On savait déjà que les plantes pouvaient voir, sentir ou entendre. Des chercheurs israéliens affirment aujourd’hui que les végétaux émettent des ultrasons dont ils se servent pour communiquer avec leur environnement. Une nouvelle faculté qui demeure encore bien mystérieuse.
On savait déjà que les plantes disposaient de sens étonnants pour communiquer entre elles et avec leur environnement. Elles sont ainsi munies de photorécepteurs pour détecter la lumière et distinguer différentes couleurs dans le spectre lumineux. Elles sont également dotées du sens du toucher : un arbre va adapter sa croissance en fonction du vent et de son intensité. Elles sont aussi sensibles aux odeurs et aux sons. On a même découvert des plantes qui deviennent fluorescentes lorsqu’elles sont attaquées par une chenille ! Mais on pensait jusqu’ici que les végétaux restaient des êtres silencieux.
Erreur ! Les plantes émettent des ultrasons à des fréquences comprises entre 20 et 100 kHz, et détectables jusqu’à plusieurs mètres de distance. C’est la découverte surprenante d’Itzhak Khait et ses collègues de l’université de Tel Aviv dont l’article vient d’être publié sur la plateforme bioRxiv. Les chercheurs ont placé des microphones à 10 cm de plants de tabac et de tomates, puis leur ont fait subir un stress, soit en les soumettant à une sécheresse, soit en pratiquant une coupure à la tige au niveau de la racine. Ils ont ensuite enregistré les sons émis durant une heure.
Un « code morse » spécifique à chaque plante et à chaque situation
Lorsqu’elles sont stressées, les plantes émettent non seulement des bruits, mais ces derniers peuvent être interprétés comme une sorte de langage. Les chercheurs ont ainsi développé un algorithme pour isoler le son émis par les plantes du bruit ambiant (pluie, vent, bruissements…). Il a pu détecter quel type de stress était subi par la plante en fonction de la fréquence et de l’intensité du son. Un plant de tomates en situation de sécheresse émet ainsi en moyenne 35 sons par heure, contre 11 pour le tabac.

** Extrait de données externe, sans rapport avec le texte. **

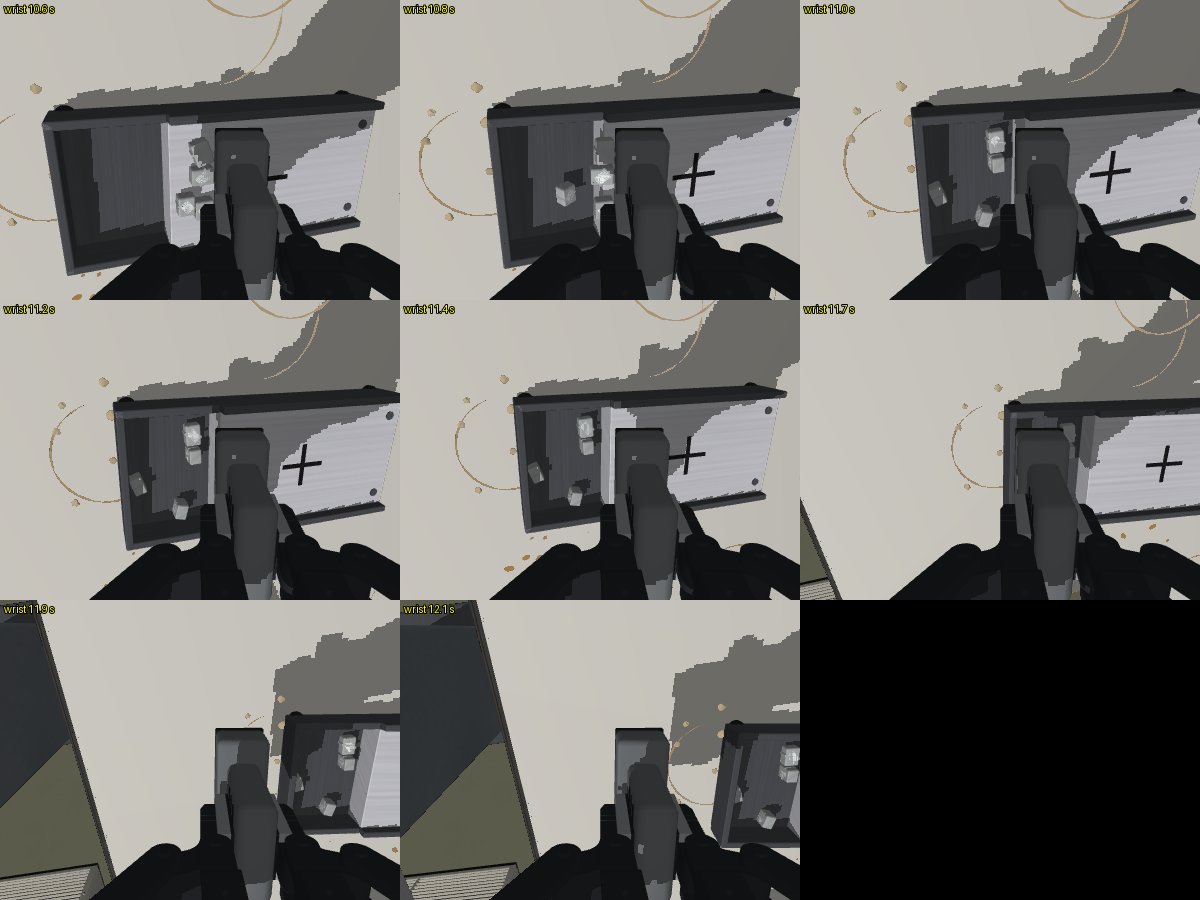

Lorsque la tige est coupée, la tomate émet 25 sons par heure et le tabac 15. De même, le tabac stressé émet des sons de plus forte intensité que la tomate.
Itzhak Khait et ses collègues n’ont pour l’instant étudié que ces deux espèces, mais lors d’autres essais préliminaires, ils ont enregistré des ultrasons émis par un cactus mamillaire (Mammillaria spinosissima) ou un lamier amplexicaule (Lamium amplexicaule), une petite fleur rose qui se trouve fréquemment dans les friches ou au bord des chemins.
L’éclatement de microbulles dans le xylème
Mais par quel mystère les plantes sont-elles ainsi capables d’émettre des sons ? Les chercheurs n’en sont qu’au stade des hypothèses, mais avancent le phénomène de cavitation. Pour aspirer la sève vers le haut, la pression dans le xylème est normalement inférieure à celle de la pression atmosphérique et même négative. Mais, lors d’épisodes de sécheresse, la tension sur les parois des vaisseaux devient trop forte, et de minuscules bulles d’air peuvent être aspirées dans le xylème, créant une « embolie » parfois fatale. Les sons pourraient provenir de la formation et l’éclatement de ces microbulles.
Au secours, je suis attaquée par un insecte !
Les auteurs suggèrent que ce « langage » pourrait être utilisé par les insectes pour choisir où déposer leurs larves, leur permettant d’éviter les plantes fragilisées, ou encore par les animaux comme les chauves-souris ou les herbivores (sensibles aux ultrasons), qui pourraient ainsi venir à la rescousse des plantes attaquées en dévorant le visiteur indésirable. En outre, « cette faculté pourrait constituer un nouvel outil pour l’agriculture de précision, afin de détecter les plantes soumises à un stress hydrique grâce à un simple microphone », augurent les auteurs.
Autant de supputations qui laissent sceptiques bon nombre de spécialistes. « Beaucoup d’autres facteurs peuvent expliquer pourquoi les insectes évitent certaines plantes et pas d’autres », balaye ainsi Edward Farmer, du Département de biologie moléculaire à l’université de Lausanne, interrogé par le New Scientist. D’autre part, si le phénomène de cavitation est bien en cause, cela exclurait de fait d’autres types de stress comme la salinité ou la température.